The phantom test is a practical way to obtain a reliable estimate of the effects of reproducible imperfections in the measurement and the subsequent postprocessing steps. Two kinds of phantoms exist: dry phantom or fluid phantom. The fluid phantoms are typically glass containers filled with saline solution. Dipolar sources are inserted within the container and energized through a coaxial cable or a twisted insulated wire. As outlined by Ilmoniemi (32), a major issue with the fluid phantom is that the insulating structures near the dipole may distort the volume current, making the phantom useless as an absolute calibrator. Therefore, we chose to test our measurement system with a dry phantom. We also chose a spherical geometry for our phantom as the improved precision in estimating cerebral sources obtained with realistically shaped conductor models and a fluid phantom is small (33). Moreover, spherical geometry also provides an easy way for reproducing the current source by using isosceles triangle coils with their vertex at the center of the sphere (32). These coils produce the same magnetic field as the original tangential primary current and its associated 3D distributed volume current. In this study, as the SQUID MEG machine only recorded the radial component of the magnetic field, we have chosen to only consider the radial axes of the ⁴He OPM sensors for comparison.

The phantom used in this study consists of a one-half sphere with a radius of 8 cm hosting four printed circuit boards (PCBs). Each PCB has eight isosceles triangle printed tracks as current dipoles at different locations (see Figures 3B,C), and the dipole lengths (bases of the triangles) are 5 mm in length. A “hemispherical helmet” with 51 evenly spaced slots was fitted on this phantom and allowed placing the ⁴He OPM sensors as shown in Figures 3A,E. For the phantom recordings, 47 sensors were used.

Figure 3

Figure 3. Phantom description. (A) Helmet where the OPM sensors were positioned in 45 slots. (B) Phantom schematic with the four printed circuit boards (PCBs) where the dipoles were located in green. (C) Schematic depiction of the real position and orientation of the dipoles numbered from 1 to 8 on the PCBs. (D) Excitation signal used for each dipole (1 s of stimulation at 20 Hz and 1s of rest repeated 20 times). (E) Picture of the real phantom with the helmet on and the sensors filling the 45 available slots.
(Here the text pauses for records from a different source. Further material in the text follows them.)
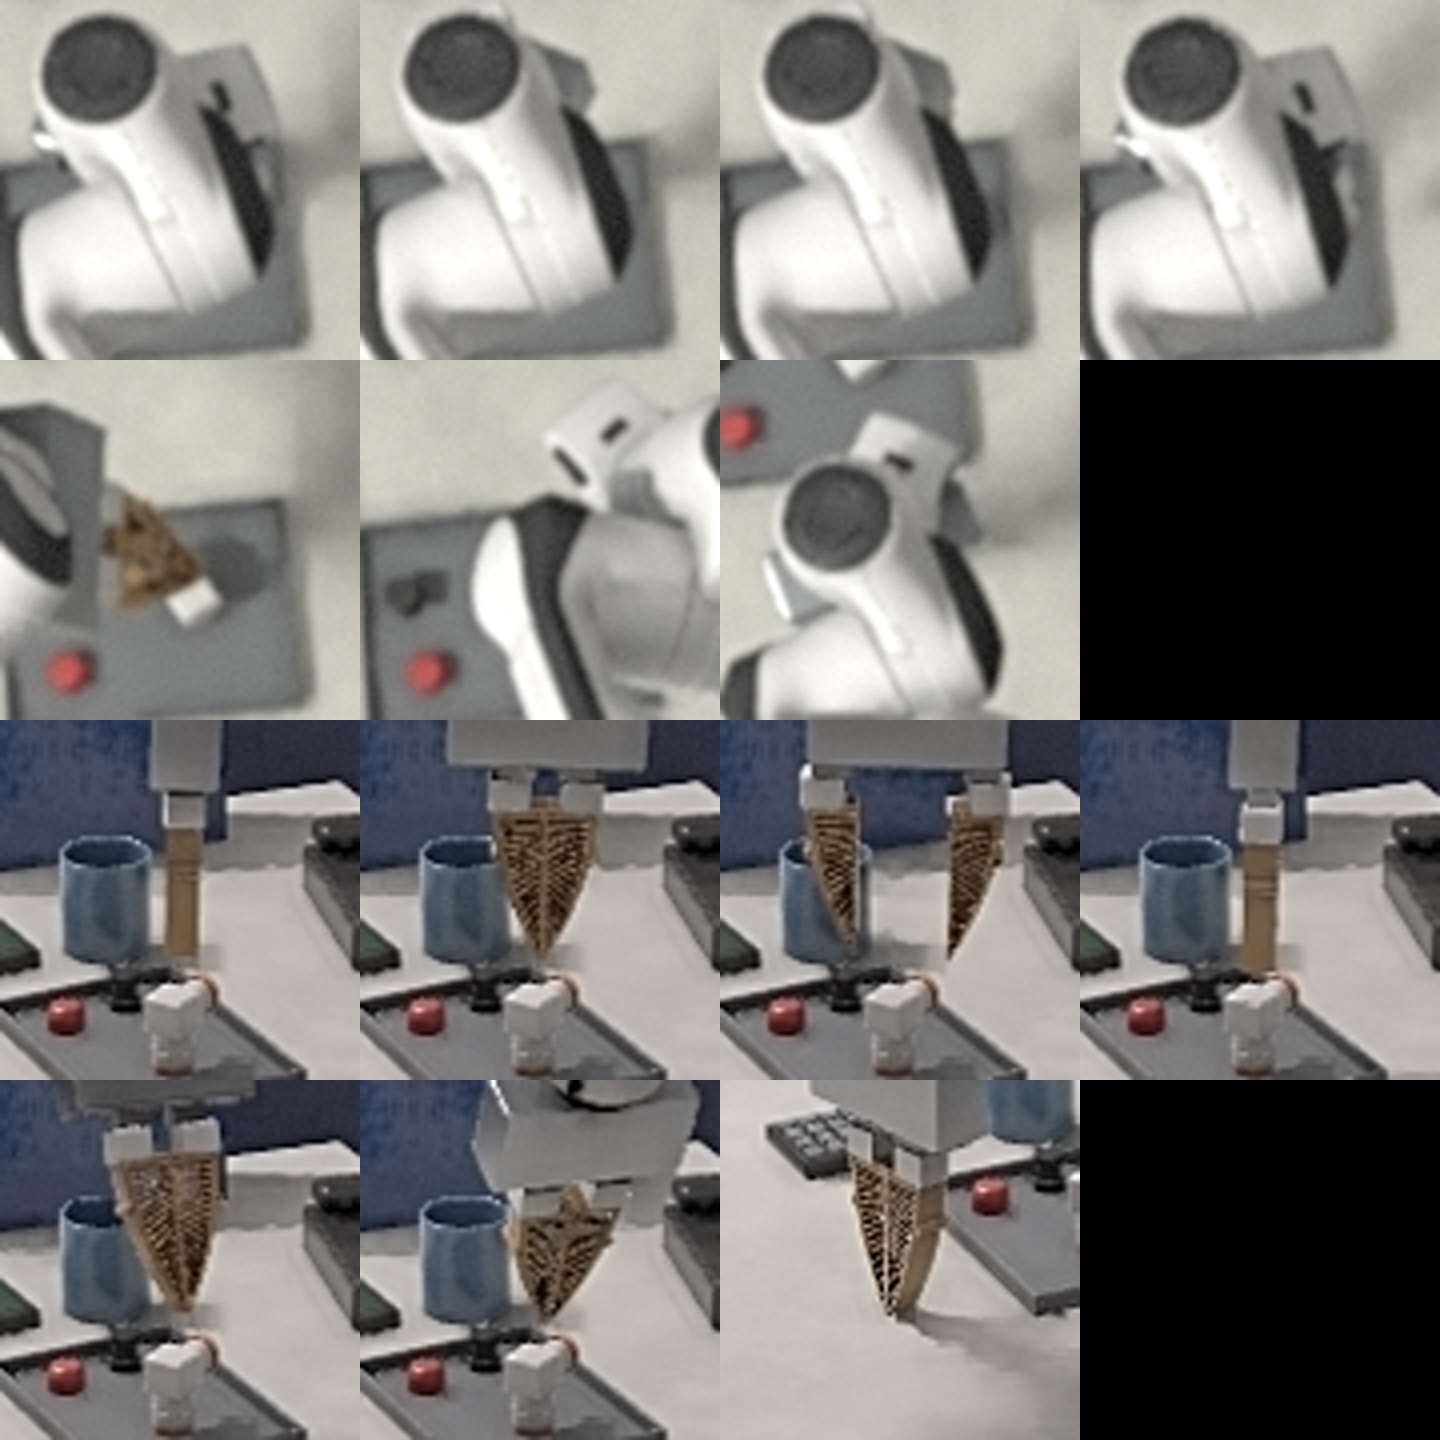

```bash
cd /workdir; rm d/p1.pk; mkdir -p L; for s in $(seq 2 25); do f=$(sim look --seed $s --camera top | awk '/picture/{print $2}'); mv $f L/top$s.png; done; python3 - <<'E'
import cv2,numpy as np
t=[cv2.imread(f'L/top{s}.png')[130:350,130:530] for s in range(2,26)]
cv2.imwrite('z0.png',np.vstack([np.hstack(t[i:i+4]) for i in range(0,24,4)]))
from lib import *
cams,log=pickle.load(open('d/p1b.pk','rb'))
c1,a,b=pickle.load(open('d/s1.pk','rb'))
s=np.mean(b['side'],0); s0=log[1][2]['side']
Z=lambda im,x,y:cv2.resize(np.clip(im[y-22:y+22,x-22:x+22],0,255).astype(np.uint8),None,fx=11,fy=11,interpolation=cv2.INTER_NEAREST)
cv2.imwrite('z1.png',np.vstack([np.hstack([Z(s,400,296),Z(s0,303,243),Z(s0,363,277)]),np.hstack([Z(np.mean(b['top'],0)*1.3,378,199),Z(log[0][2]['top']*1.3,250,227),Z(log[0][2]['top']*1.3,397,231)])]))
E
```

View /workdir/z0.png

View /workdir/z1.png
For the SQUID MEG recording, the phantom was fitted in the SQUID MEG helmet. The HPI coils allowing the localization of the phantom within the SQUID MEG were fitted on the hemisphere at the “nasion” (z = 0, azimuth 0°), “left ear” (z = 0, azimuth 90°), and “right ear” (z = 0, azimuth −90°) positions. The CTF SQUID MEG sensors are not always set in positions where they measure only the magnetic field radial to the sphere, and this is particularly true for the lowest sensors of the helmet. Thus, in this study, only the four dipoles at the very top of the phantom were used in order to have a fair comparison between the OPM and SQUID systems.

To reduce the statistical error, a high dipole value of 2,000 nA.m and a high number of repetitions were used. Each current dipole, one by one, was activated with a sinusoidal current at 20 Hz for 1 s followed by a null current for 1 s. This sequence was repeated 20 times (as shown in Figure 3D). Thus, we had 400 repetitions of sinusoids for each dipole.

The systematic errors were evaluated as follows. To estimate each dipole location, the MNE-Python function “fit_dipole” was used on the average of the 400 sinusoids at the latency of the maximum amplitude. The noise covariance for each MEG system was computed from two empty room recordings, one for the ⁴He OPM MEG system and one for the SQUID MEG system, respectively. The DLE was estimated by computing the distance between the estimated and the actual position for each dipole.

3 Results

In this study, after estimating the real noise floor of the ⁴He OPM system, the signal-to-noise ratio and source localization accuracy were assessed through simulations and compared to those obtained with classical SQUID MEG. This provides an estimate of the statistical errors. In addition, a phantom setup was used to evaluate systematic localization errors of the whole-head ⁴He OPM MEG device and these were compared to the SQUID MEG results.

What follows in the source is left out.